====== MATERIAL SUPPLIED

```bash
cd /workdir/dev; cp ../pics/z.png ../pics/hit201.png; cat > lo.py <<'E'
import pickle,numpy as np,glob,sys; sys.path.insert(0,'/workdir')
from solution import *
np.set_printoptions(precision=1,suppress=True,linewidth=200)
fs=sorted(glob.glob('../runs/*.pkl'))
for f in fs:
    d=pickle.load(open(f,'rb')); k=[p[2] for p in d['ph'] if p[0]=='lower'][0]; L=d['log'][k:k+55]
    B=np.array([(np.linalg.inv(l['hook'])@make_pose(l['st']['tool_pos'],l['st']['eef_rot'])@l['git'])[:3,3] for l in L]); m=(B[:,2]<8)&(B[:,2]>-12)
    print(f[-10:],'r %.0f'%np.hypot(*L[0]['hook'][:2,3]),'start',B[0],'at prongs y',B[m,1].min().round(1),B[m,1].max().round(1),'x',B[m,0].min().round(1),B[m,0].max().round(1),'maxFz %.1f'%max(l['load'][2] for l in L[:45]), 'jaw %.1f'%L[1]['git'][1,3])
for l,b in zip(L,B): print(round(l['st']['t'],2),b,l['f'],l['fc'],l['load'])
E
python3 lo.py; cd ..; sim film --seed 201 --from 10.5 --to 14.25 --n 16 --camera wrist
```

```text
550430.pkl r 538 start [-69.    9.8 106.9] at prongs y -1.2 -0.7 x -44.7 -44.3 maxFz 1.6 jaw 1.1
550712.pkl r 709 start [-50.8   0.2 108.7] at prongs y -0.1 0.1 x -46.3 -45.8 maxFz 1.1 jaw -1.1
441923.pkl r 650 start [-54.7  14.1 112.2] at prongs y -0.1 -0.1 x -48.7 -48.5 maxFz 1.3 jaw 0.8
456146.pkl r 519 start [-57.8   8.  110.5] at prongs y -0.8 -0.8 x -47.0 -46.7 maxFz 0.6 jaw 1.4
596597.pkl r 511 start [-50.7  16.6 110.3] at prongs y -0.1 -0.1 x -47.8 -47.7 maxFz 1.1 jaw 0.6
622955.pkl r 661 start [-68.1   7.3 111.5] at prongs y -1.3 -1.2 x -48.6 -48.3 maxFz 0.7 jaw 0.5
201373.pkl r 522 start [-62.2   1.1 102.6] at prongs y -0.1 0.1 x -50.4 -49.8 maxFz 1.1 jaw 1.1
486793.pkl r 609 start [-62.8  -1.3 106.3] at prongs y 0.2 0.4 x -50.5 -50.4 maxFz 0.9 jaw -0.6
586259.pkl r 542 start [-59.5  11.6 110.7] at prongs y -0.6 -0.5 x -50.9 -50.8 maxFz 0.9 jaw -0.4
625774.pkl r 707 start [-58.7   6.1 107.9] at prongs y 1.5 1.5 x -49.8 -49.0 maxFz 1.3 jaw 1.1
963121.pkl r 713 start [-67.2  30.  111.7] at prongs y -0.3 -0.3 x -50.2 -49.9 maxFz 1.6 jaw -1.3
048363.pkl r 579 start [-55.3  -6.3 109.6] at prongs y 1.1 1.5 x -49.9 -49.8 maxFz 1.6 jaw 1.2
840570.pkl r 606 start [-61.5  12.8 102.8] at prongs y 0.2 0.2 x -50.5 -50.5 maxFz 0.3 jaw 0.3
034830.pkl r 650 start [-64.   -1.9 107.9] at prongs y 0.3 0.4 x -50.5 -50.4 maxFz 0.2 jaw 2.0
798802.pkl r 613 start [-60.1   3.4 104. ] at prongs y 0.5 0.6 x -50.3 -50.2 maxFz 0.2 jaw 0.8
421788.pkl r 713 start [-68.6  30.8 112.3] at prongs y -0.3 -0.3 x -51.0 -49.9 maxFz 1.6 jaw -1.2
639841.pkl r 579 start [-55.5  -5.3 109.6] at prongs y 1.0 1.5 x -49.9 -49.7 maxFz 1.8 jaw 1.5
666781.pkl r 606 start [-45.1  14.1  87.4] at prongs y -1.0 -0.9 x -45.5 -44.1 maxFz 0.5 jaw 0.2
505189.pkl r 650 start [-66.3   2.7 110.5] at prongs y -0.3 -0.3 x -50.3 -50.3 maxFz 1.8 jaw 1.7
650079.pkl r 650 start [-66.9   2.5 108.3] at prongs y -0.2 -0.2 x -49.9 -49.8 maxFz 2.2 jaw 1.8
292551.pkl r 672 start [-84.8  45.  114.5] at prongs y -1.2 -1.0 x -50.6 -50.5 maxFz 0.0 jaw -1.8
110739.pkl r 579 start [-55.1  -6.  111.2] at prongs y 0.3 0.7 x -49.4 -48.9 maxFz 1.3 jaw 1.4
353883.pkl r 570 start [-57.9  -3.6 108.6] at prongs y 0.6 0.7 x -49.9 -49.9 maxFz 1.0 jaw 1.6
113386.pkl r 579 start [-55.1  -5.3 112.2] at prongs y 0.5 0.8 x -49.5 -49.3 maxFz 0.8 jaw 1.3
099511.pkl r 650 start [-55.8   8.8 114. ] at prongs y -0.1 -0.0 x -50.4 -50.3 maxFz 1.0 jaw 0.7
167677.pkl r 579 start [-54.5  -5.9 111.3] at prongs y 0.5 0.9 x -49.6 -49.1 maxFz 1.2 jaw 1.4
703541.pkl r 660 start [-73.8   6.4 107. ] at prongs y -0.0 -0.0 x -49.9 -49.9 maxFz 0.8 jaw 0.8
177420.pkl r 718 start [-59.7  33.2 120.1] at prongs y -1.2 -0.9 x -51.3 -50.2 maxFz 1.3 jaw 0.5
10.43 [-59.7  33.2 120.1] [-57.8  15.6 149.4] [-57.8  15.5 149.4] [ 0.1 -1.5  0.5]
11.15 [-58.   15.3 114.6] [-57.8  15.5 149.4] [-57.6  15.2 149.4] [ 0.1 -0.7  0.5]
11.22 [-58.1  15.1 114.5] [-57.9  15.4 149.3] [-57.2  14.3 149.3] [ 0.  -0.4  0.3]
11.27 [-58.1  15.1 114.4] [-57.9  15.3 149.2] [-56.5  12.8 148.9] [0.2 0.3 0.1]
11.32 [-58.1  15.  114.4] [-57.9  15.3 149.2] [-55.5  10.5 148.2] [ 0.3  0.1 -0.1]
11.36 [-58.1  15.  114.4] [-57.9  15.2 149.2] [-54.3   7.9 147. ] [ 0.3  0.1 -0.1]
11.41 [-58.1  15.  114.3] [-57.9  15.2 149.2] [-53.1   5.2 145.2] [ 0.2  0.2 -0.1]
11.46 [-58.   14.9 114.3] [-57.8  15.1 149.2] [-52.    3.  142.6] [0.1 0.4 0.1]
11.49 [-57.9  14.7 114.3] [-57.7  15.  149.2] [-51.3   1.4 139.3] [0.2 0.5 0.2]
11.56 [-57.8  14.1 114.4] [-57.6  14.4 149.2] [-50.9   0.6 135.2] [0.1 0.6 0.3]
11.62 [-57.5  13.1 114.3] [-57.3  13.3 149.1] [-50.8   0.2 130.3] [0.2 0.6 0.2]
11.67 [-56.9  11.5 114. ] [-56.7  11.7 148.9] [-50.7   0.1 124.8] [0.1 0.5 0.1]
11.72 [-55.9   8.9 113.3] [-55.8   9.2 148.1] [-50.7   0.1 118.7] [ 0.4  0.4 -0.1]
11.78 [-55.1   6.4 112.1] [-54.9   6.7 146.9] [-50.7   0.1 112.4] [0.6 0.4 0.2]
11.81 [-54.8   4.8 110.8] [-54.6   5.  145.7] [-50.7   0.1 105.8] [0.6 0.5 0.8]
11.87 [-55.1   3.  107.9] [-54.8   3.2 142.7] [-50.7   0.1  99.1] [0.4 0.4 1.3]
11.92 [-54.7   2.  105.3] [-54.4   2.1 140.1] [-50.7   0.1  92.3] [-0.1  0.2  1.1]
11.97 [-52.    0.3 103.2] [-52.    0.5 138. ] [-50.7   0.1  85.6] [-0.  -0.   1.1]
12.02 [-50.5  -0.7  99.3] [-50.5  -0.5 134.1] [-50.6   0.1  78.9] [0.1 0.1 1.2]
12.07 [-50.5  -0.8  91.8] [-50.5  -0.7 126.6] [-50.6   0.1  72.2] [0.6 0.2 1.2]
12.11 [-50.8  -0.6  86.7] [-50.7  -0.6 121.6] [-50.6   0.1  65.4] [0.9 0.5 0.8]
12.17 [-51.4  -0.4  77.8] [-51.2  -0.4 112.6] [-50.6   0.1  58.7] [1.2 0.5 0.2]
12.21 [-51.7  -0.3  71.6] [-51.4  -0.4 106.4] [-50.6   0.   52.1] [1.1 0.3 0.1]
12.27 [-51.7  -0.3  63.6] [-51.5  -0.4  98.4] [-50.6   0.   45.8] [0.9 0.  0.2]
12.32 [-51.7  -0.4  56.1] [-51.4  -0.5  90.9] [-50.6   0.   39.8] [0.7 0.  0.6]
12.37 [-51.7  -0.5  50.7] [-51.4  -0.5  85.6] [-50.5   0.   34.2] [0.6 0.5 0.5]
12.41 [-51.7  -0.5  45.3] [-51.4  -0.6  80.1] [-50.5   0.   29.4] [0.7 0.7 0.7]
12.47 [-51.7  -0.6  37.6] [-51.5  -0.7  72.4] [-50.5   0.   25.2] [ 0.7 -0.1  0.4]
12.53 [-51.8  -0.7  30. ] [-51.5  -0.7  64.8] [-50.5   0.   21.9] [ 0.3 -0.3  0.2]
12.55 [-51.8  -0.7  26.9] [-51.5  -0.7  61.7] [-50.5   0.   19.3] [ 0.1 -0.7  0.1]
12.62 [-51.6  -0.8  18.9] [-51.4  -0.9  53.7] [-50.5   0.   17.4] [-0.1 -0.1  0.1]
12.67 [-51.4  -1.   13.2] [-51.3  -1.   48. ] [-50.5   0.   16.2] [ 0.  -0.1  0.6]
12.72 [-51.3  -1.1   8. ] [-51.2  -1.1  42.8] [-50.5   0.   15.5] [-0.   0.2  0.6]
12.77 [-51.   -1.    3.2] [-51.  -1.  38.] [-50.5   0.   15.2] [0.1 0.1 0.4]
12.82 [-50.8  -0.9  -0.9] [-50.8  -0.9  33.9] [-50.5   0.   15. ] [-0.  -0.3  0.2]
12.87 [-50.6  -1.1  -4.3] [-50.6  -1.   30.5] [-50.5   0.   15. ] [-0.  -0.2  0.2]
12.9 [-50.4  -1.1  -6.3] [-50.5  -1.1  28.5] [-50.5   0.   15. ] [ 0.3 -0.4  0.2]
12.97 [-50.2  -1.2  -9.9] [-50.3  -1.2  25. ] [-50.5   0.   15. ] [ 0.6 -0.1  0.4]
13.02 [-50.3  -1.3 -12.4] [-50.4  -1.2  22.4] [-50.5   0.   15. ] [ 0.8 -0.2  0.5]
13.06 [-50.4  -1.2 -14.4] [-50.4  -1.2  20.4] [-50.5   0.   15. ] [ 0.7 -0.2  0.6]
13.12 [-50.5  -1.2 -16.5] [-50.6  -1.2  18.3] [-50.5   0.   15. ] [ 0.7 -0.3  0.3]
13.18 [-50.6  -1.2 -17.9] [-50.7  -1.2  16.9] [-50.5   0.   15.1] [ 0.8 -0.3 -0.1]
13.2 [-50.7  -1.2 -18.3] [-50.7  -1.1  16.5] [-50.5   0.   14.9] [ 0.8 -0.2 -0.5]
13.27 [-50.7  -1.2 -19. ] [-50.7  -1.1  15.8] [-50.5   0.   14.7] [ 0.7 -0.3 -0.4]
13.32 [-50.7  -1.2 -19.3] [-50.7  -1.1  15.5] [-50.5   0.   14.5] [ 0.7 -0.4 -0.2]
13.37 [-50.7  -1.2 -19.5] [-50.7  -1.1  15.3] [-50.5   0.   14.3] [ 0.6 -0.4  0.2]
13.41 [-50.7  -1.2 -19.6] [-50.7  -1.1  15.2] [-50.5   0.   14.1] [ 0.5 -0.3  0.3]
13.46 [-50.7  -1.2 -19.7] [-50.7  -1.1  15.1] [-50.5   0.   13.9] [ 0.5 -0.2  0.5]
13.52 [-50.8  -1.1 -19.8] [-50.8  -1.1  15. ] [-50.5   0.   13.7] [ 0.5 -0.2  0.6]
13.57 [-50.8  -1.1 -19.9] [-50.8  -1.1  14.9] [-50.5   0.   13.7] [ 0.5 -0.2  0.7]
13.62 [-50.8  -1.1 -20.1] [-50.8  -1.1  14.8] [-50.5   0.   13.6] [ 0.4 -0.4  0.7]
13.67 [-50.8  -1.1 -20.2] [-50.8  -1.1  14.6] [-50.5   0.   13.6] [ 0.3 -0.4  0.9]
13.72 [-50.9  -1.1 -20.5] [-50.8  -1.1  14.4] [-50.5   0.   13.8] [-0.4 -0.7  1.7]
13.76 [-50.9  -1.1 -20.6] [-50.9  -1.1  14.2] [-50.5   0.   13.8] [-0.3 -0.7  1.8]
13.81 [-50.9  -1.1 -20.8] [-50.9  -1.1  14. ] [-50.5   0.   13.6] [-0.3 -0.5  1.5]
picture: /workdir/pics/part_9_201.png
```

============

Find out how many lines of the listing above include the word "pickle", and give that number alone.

2